А в голове заезженной пластинкой крутилось: «Шагни ко мне». «Шагни ко мне». «Шагни ко мне». И мои ноги всякий раз порывались подчиниться. И с каждым разом сил сопротивляться было всё меньше и меньше.
— Альфа, бета, гамма, дельта, эпсилон… — вслух забормотала, чтобы как-то заглушить голос в голове.
— Шагни ко мне, — Произнёс вурдалак более зло и настойчиво.
— …зета, эта, тета, йота, каппа, лямбда… — продолжала я, закрыв руками уши и зажмурив глаза.
— Шагни ко мне! — Уже кричал Дракула, который не считал себя Дракулой.
— …му, ню, си, омикрон, пи, ро, сигма…
Вдруг раздался нечеловеческий рык. Я открыла глаза. Кричал вурдалак, плечо его дымилось, из груди торчало копьё. Он резко переломил торчавший кончик острия и сбив стоящих позади стражников и отца Браунига чёрным вихрем кинулся прочь, куда-то в левое крыло замка. За ним погнались, но это было равносильно тому как человеку пытаться нагнать ветер.

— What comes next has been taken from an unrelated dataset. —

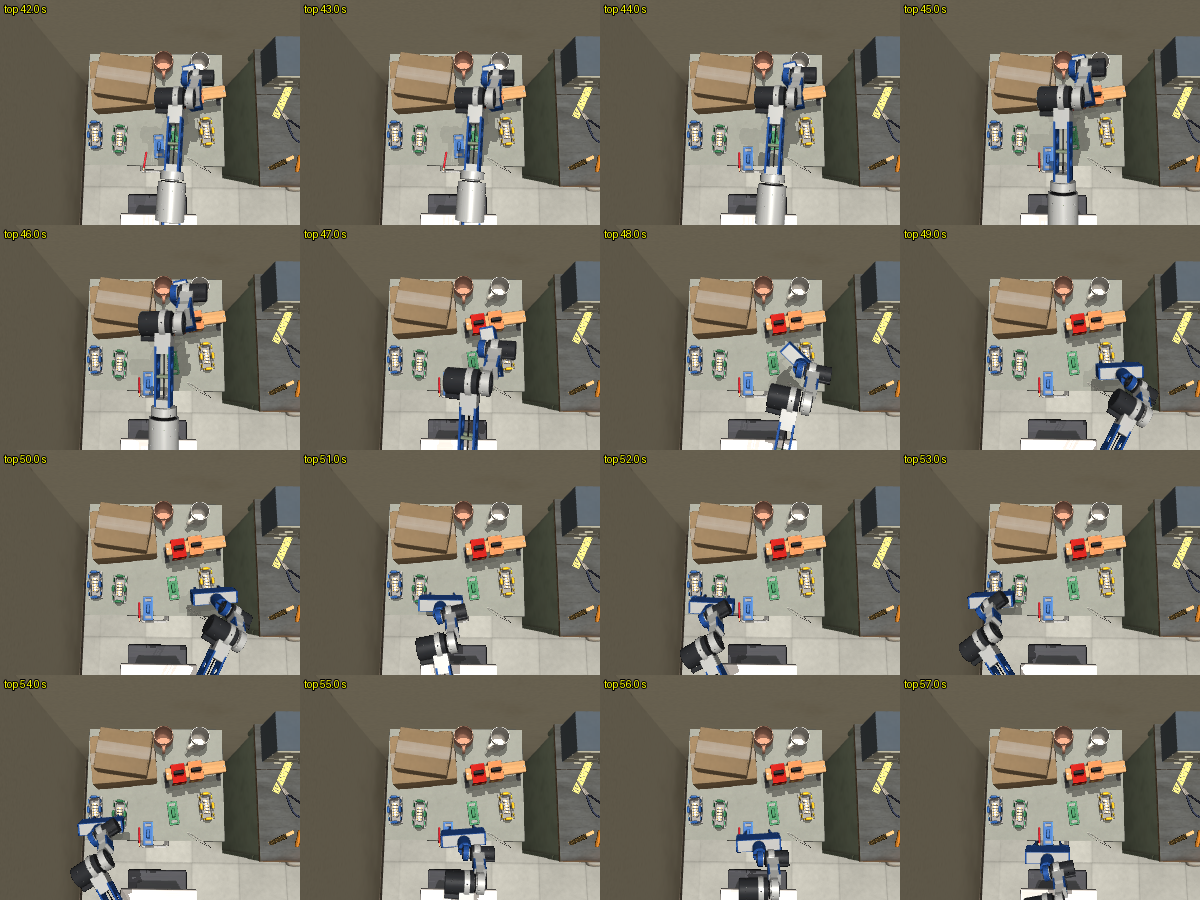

Я продолжала сидеть в солевом кругу, обхватив себя за колени и прерывисто дышала. Не знаю сколько прошло времени пока я немного успокоилась, а моё дыхание выровнялось, хотя руки продолжали мелко дрожать. Кто бы подумал, что знание греческого алфавита так меня выручит.
— Живой? — Донеслось до меня откуда-то сверху.
Я задрала голову и увидела стоящего в дверях Натаниэля Кристана. Неуверенно кивнула и медленно поднялась.
— Его поймали? — просила я с трудом узнавая собственный голос.
— Нет, — покачал головой граф. — Соль помогла?
Я опустила взгляд на раскиданную на полу соль.
— Да. И греческий алфавит.
Сын маркиза своим коронным движением заломил бровь, но уточнять не стал.
— Он укусил тебя? Дай осмотрю шею, — проговорил он, потянувшись к вороту моей рубахи.
Я отпрянула.
— Нет, всё нормально, — заверила я, но Натаниэля Кристана это нисколько не успокоило, а наоборот: он насторожился.
— Я взгляну, — тоном, не терпящим возражений, проговорил он, приближаясь.
— Вот! — Я, подняв отросшие волосы вверх, покрутила головой.
Но его сиятельство это не удовлетворило.
— Расстегни рубашку, — потребовал он.
Меня прошиб холодный пот. В который раз за сегодня.
— Отойдите или я закричу!
Глаза графа на миг округлились, и он даже замешкался, но потом резким движением разорвал ворот моей рубахи. Замер, уставившись на перебинтовые выпуклости, которых у парня быть не должно. Я вспыхнула как варёный рак, размахнулась и дала наследному сыну маркиза Виены, графу Натаниэлю Кристану Виенскому пощёчину. А потом придерживая рукой разорванную материю на груди убежала прочь. Вернее, в отведённую мне замковую комнату.